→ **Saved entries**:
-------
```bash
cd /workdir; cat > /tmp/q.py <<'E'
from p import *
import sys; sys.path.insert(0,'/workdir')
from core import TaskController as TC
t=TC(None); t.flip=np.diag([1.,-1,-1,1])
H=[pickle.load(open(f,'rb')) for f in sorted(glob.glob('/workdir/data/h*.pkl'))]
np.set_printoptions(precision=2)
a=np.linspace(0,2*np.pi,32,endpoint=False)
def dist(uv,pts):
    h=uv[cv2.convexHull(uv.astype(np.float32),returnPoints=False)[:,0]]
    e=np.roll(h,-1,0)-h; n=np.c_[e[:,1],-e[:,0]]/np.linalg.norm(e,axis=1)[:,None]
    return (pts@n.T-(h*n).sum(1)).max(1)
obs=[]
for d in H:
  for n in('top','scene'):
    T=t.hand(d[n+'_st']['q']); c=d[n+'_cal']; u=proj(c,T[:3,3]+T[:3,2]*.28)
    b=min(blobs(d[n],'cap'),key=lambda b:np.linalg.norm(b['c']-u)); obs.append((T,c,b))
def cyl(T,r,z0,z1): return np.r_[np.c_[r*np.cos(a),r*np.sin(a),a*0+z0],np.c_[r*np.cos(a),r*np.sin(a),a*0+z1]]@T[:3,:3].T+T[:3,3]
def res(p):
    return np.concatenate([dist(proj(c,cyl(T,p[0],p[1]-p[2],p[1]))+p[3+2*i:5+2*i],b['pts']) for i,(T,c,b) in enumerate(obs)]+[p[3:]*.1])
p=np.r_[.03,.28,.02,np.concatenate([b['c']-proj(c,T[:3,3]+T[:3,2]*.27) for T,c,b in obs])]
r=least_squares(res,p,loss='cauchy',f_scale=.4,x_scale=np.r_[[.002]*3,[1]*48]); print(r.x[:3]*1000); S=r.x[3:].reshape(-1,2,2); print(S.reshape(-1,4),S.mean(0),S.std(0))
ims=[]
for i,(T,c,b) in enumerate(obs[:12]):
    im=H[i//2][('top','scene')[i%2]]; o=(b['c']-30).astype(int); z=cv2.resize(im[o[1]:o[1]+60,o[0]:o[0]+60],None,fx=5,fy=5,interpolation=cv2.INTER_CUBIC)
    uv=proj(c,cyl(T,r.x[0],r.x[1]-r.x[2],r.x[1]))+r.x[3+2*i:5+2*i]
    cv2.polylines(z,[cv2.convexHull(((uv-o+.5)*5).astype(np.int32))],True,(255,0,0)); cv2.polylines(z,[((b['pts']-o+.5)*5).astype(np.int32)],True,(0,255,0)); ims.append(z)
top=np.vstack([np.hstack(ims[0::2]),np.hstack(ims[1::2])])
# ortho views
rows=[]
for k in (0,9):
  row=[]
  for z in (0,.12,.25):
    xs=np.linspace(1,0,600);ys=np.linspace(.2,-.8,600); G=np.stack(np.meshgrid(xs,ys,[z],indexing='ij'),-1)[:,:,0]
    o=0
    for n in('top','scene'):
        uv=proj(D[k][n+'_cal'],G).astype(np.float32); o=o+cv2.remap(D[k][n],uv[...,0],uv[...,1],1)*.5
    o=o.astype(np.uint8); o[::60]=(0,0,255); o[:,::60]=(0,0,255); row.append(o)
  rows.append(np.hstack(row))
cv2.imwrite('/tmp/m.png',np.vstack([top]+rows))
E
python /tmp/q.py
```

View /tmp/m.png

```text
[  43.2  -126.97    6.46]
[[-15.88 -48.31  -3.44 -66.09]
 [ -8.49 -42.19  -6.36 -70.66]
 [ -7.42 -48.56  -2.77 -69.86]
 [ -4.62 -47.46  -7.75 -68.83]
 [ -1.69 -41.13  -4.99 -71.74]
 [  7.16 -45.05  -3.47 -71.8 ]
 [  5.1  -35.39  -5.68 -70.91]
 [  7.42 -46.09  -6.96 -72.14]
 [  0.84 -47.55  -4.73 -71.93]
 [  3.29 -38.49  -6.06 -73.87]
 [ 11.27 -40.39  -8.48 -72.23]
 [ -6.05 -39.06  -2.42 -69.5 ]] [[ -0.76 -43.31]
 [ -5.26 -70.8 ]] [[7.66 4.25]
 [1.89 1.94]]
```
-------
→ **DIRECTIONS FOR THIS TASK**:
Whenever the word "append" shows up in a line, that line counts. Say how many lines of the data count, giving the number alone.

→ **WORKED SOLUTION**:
4